Firstly, the very first sin wasn’t a woman who ate (and using our modern ideologies to interpret a sacred text is just bad hermeneutics). The first sin was doubting God’s love for us – choosing to trust our own desires and wisdom over the wisdom of the One who created us. The One who was there before the foundations of the world. The One who, in fact, loves us so deeply that it almost seems recklessly illogical at times.
Secondly, I find it ironic that the tree from which Satan encouraged us to “eat” was the tree of the knowledge of good and evil, and ever since we “ate” from it, it’s like we’ve been trying to put Pandora BACK in the box. In the academic West, we’ve been trying to act like good and evil DON’T exist. Like “evil” and “sin” are just natural philosophical “products” of an evolved, tribalistic society that has tried to organise itself into some sort of civilised, self-governing structure. Our denial of the truth (that good and evil are objectively real, and one need only look at the image of a child dying of war-induced starvation to acknowledge this truth deep in their gut) is proof that we couldn’t handle the truth in the first place.
Thirdly, God has never denied us what we need. On the contrary, He has offered us abundantly more than what we need: eternal life. This lie that “eating” (i.e. acknowledging the needs of our body) was the first sin? It’s nonsense. Know why? Because God was so concerned about nourishing us with what we needed that He came down and literally offered us Himself.
“This is my body, broken for you. [Eat] this in remembrance of me.”
Luke 22:19
IF the very first sin was a woman who ate, then the remedy to that same sin was a God who gave His own body up to be eaten as the bread of eternal life.
I can no longer stand by and pretend like the intellectualised, academic victim narrative spawned from anger makes more sense than the humble mercy narrative spawned from love.
You want liberation? It’s yours. It hung from a cross and said “Father, forgive them, for they know not what they do” as we divided up his clothes and cast lots.3
That is the only ideology I can get behind. Because after doing a Master’s degree where I studied all of my other options, I’ve discovered that actually, there is rest for the wicked. It’s the kind of rest that takes the form of an easy yoke.4 A light burden. A body broken and offered to me by a craftsman from Nazareth.
Say no to Heaven’s gates if you wish. But I choose rest for my wicked soul.
All my love,
I could give you countless Bible passages to show you how much He does. Rahab. The Samaritan woman at the well. Deborah. Mary Magdalene.

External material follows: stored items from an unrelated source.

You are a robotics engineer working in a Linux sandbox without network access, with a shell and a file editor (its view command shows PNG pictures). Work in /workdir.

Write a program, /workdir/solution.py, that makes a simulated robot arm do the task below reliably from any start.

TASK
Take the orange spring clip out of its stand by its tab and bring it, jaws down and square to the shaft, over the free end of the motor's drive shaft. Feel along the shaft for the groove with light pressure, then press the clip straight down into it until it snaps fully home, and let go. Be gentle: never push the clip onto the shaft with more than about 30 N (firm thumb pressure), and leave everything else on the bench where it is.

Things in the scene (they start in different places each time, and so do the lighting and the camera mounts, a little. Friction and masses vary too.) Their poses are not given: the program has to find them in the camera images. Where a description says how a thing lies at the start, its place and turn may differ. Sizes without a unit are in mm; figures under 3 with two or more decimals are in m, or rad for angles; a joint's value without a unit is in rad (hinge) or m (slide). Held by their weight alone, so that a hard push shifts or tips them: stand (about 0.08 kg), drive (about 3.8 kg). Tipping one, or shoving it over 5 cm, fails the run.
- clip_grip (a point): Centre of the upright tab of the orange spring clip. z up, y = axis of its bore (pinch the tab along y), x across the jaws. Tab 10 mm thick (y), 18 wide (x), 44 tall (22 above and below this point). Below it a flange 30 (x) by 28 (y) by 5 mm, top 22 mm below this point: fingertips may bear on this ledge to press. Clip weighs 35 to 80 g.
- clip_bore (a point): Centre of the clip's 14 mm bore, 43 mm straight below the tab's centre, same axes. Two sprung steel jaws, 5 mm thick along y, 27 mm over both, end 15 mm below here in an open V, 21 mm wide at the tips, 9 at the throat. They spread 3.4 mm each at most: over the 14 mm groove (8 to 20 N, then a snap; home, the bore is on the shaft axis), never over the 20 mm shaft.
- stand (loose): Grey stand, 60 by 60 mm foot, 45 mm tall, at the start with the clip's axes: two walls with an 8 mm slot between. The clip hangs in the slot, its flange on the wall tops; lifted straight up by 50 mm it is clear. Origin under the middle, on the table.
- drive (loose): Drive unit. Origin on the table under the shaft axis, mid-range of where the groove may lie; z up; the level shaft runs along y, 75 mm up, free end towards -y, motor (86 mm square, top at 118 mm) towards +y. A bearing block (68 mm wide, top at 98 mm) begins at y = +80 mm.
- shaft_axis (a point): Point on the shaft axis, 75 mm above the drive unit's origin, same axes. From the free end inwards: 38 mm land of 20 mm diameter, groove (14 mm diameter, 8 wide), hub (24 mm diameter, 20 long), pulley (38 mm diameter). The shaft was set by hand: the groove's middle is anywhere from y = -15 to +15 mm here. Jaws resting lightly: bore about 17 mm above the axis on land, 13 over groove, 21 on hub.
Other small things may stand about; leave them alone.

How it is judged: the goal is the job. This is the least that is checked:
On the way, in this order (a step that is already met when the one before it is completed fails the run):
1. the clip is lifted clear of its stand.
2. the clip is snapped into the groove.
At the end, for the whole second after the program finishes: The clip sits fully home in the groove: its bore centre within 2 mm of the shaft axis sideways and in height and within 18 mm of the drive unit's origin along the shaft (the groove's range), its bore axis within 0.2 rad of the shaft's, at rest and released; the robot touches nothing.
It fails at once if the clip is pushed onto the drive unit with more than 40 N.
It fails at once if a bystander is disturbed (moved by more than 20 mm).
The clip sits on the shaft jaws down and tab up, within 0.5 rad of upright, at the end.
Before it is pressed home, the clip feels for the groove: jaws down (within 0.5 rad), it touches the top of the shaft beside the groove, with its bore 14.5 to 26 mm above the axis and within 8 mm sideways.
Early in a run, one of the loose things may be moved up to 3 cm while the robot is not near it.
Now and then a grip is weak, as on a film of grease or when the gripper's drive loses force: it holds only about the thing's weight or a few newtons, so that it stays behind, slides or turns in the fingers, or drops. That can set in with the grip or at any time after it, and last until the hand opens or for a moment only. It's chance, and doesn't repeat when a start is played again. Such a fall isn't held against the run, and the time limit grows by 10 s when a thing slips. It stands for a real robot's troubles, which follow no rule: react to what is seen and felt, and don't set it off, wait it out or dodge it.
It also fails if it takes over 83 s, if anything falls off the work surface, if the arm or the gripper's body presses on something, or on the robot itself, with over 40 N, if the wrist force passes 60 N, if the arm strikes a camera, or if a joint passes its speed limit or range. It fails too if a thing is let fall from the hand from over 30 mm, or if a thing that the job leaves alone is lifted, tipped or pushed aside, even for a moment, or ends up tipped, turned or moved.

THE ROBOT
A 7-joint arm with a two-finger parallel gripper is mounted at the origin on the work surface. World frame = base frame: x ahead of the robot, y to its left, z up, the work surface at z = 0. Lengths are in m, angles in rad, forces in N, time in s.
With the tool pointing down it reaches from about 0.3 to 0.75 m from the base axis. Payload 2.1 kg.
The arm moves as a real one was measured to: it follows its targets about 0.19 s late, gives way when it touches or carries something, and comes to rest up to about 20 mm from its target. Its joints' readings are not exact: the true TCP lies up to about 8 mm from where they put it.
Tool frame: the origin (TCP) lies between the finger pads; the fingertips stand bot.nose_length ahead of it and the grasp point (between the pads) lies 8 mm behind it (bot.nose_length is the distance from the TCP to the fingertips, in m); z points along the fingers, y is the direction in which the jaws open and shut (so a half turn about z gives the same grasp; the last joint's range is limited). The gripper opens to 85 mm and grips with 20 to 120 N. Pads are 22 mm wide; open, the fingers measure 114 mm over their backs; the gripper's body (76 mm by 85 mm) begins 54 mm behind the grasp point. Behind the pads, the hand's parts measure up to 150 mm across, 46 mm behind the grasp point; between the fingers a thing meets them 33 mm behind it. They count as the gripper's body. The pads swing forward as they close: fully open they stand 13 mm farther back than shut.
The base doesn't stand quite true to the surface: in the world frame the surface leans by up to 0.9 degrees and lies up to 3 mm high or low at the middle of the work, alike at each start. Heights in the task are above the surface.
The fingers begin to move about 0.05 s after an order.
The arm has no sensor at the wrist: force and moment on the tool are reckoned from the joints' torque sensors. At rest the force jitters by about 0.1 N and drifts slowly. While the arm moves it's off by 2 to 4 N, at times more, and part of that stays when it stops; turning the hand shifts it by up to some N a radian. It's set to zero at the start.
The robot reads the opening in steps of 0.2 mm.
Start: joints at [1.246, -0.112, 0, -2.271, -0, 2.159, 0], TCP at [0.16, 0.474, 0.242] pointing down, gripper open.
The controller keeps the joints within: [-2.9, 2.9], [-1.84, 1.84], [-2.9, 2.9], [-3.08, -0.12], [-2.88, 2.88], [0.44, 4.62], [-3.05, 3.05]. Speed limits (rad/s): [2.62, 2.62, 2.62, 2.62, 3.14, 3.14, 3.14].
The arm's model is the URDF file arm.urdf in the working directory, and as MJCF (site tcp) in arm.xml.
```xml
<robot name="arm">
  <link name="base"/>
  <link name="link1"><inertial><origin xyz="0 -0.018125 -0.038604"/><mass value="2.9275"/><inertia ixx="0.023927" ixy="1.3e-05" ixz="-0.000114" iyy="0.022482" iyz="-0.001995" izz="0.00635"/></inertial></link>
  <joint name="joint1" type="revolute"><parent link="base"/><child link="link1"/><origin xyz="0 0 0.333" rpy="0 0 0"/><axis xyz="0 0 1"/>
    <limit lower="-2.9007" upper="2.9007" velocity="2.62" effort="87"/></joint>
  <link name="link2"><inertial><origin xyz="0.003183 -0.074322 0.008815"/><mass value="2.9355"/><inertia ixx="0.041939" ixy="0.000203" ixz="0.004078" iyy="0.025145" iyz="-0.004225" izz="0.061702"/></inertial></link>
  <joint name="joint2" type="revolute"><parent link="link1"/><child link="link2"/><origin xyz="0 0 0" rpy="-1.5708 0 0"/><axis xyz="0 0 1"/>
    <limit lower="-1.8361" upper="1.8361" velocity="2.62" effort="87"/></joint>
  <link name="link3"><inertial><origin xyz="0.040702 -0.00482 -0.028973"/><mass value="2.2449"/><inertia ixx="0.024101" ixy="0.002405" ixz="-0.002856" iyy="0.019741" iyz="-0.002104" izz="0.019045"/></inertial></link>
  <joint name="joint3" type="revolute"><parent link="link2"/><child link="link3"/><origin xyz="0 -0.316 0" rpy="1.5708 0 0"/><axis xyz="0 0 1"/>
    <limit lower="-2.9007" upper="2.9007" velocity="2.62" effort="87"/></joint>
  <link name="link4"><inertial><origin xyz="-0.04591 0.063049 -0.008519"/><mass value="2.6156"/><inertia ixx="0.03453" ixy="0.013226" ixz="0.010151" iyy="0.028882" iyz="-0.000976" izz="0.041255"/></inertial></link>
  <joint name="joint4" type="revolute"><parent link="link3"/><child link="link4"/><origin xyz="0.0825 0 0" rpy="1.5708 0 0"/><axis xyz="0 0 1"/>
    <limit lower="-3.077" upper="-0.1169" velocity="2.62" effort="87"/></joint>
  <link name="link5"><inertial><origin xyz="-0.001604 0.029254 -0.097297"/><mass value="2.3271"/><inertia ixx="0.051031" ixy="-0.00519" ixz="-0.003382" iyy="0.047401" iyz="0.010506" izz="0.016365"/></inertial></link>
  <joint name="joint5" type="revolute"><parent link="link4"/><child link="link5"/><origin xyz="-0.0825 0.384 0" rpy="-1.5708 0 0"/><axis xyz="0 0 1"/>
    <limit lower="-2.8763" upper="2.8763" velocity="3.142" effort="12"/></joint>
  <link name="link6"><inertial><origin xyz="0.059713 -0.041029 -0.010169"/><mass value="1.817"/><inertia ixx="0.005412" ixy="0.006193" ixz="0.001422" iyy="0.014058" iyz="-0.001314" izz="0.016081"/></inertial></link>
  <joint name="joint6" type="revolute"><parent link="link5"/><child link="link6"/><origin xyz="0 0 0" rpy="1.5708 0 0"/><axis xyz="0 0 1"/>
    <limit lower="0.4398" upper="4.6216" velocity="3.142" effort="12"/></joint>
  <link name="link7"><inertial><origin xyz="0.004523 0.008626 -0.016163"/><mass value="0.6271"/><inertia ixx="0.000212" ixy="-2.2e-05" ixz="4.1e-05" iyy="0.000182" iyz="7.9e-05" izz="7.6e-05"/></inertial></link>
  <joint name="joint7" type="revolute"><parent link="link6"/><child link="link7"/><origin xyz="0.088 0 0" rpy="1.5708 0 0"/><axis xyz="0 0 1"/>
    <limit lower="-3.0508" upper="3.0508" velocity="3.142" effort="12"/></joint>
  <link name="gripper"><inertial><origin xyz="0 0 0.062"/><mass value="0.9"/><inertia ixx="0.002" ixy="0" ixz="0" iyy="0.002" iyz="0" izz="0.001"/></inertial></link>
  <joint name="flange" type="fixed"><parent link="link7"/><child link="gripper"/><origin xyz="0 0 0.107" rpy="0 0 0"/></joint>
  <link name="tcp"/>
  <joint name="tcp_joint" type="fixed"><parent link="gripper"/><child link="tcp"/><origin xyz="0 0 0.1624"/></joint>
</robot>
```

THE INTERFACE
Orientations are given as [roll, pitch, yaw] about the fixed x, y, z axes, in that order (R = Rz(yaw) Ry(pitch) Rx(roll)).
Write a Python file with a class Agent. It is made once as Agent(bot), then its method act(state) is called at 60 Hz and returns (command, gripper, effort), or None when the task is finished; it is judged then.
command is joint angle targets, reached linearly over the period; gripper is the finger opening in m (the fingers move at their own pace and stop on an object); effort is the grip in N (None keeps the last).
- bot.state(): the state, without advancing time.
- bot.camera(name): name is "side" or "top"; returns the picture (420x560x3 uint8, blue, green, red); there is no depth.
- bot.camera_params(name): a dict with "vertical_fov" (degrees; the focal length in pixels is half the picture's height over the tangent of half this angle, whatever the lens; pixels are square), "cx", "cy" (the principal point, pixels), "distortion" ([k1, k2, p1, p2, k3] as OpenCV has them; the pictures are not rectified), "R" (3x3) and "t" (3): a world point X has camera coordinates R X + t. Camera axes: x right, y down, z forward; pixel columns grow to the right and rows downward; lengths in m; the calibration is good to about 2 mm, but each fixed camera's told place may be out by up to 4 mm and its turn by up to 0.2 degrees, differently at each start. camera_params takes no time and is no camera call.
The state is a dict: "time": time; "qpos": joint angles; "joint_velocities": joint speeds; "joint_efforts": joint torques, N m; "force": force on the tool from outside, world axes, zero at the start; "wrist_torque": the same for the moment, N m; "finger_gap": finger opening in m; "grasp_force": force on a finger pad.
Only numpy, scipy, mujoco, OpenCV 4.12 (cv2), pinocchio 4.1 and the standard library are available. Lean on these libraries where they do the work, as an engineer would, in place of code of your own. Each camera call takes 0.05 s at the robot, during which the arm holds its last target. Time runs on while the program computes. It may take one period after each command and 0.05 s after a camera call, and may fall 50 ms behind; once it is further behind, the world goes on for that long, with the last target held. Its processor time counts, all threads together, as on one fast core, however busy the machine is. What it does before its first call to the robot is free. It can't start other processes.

Again, let me clarify that the ideology pits us against God as the one who denies our needs – I’m not denying that abusive church leaders truly have encouraged congregants to dismiss the needs of their own bodies
Luke 23:34
“Come to me, all you who are weary and burdened, and I will give you rest. Take my yoke upon you and learn from me, for I am gentle and humble in heart, and you will find rest for your souls. For my yoke is easy and my burden is light.” Matthew 11:28-30
Christina, what a great article. Thank you. I appreciate the way you presented the material and the below quote really resonates with me. As a dad of three girls, I try to teach them the truth of Scripture, not a tired played out assumption.
“The first sin was doubting God’s love for us – choosing to trust our own desires and wisdom over the wisdom of the One who created us.”
This is so incredibly good, Christina. I always marvel at how you’re able to write about these controversial topics with that oh so delicate balance of grace and truth. The Spirit is moving in big ways through your bold words!